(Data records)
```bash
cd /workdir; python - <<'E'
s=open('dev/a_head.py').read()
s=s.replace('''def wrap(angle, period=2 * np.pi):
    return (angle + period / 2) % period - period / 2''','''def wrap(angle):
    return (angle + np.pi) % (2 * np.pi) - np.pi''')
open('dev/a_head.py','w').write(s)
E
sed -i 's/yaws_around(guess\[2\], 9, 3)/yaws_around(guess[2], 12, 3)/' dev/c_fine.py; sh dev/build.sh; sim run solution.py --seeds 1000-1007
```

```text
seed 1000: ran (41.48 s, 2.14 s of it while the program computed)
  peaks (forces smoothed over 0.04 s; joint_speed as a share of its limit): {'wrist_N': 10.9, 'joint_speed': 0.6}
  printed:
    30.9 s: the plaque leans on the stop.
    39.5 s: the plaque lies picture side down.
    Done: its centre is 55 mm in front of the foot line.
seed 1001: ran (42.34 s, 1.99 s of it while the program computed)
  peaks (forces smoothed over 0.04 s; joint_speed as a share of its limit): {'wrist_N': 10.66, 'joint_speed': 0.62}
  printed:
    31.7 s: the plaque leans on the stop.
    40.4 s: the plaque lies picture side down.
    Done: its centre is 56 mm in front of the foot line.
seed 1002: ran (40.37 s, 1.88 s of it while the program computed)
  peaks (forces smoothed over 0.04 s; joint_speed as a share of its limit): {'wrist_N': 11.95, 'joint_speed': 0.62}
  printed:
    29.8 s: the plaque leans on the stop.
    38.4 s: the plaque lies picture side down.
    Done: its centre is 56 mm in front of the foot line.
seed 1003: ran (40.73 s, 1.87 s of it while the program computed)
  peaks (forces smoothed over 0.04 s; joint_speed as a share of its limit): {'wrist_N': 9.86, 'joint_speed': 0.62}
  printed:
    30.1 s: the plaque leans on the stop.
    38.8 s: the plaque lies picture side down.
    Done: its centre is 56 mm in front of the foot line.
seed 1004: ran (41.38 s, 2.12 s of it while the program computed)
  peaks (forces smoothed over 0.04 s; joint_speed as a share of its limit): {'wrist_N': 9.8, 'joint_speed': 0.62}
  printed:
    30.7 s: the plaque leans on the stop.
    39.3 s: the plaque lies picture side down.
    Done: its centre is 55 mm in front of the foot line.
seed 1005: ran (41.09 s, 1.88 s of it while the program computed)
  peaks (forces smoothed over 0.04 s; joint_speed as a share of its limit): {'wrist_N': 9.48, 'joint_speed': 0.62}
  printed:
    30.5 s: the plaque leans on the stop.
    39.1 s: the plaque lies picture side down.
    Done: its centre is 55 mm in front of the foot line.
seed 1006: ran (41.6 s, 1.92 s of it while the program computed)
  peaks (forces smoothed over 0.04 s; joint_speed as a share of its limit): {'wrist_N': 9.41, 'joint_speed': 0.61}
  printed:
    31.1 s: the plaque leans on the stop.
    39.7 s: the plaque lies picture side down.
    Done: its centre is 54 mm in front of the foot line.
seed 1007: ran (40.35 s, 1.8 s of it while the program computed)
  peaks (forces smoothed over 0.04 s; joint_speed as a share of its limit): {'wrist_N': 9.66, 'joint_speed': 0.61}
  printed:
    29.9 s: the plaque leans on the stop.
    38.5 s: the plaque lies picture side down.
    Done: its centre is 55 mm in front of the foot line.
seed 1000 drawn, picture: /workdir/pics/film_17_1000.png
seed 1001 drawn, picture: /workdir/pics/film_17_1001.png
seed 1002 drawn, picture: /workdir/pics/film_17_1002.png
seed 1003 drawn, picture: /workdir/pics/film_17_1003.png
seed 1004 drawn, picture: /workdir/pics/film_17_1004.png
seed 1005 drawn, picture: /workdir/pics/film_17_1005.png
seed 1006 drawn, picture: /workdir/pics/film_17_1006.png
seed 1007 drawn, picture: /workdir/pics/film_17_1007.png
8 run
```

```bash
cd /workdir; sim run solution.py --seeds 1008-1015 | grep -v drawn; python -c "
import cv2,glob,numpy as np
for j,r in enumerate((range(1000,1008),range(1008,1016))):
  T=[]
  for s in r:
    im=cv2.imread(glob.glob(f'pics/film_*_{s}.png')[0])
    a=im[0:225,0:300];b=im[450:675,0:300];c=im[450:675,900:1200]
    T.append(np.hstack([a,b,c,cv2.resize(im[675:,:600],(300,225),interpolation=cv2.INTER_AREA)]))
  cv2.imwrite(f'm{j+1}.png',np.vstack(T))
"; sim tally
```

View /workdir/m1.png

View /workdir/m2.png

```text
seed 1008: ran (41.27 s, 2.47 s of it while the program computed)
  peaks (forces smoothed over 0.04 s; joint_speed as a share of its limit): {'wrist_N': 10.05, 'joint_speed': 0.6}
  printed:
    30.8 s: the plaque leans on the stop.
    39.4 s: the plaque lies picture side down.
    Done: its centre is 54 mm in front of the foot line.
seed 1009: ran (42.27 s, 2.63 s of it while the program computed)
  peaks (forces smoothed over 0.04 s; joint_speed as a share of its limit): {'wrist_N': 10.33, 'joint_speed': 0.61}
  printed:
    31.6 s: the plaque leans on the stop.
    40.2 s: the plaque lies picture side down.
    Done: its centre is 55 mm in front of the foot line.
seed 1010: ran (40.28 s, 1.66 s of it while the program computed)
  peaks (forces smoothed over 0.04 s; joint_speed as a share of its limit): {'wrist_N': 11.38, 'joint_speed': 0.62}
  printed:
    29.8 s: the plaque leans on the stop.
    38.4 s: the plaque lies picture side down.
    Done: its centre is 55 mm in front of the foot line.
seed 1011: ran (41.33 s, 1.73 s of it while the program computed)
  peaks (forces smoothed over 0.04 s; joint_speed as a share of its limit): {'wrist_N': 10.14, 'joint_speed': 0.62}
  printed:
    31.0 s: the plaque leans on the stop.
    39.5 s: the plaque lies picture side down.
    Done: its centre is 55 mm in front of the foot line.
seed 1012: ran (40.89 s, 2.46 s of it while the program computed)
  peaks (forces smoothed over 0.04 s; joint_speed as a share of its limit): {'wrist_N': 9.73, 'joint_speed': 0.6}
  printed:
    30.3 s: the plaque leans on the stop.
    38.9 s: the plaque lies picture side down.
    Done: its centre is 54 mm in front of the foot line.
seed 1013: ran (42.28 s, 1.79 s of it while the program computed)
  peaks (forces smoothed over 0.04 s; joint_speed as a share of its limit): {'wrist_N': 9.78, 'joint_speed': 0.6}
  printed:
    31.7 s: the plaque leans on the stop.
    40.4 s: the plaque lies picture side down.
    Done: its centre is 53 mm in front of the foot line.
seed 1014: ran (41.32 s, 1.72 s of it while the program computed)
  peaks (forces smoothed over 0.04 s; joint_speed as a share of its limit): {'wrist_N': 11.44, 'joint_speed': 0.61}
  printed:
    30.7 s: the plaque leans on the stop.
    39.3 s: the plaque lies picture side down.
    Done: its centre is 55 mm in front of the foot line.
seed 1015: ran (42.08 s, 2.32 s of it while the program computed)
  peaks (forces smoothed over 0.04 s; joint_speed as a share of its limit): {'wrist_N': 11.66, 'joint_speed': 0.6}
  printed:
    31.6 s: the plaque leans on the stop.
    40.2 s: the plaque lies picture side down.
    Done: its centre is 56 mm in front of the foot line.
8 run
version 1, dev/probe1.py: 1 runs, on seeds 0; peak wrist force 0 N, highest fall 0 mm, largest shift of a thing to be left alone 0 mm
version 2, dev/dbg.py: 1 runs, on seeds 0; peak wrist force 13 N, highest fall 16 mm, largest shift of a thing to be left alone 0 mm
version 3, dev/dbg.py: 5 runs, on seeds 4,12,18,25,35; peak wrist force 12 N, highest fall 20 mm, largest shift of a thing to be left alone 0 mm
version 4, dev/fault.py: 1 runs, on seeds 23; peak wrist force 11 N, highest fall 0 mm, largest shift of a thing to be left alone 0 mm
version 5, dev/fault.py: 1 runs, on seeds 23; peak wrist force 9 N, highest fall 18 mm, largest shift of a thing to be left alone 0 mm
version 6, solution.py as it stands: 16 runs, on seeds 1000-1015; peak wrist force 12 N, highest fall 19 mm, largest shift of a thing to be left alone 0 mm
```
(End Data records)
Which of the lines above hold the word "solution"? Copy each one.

sed -i 's/yaws_around(guess\[2\], 9, 3)/yaws_around(guess[2], 12, 3)/' dev/c_fine.py; sh dev/build.sh; sim run solution.py --seeds 1000-1007
cd /workdir; sim run solution.py --seeds 1008-1015 | grep -v drawn; python -c "
version 6, solution.py as it stands: 16 runs, on seeds 1000-1015; peak wrist force 12 N, highest fall 19 mm, largest shift of a thing to be left alone 0 mm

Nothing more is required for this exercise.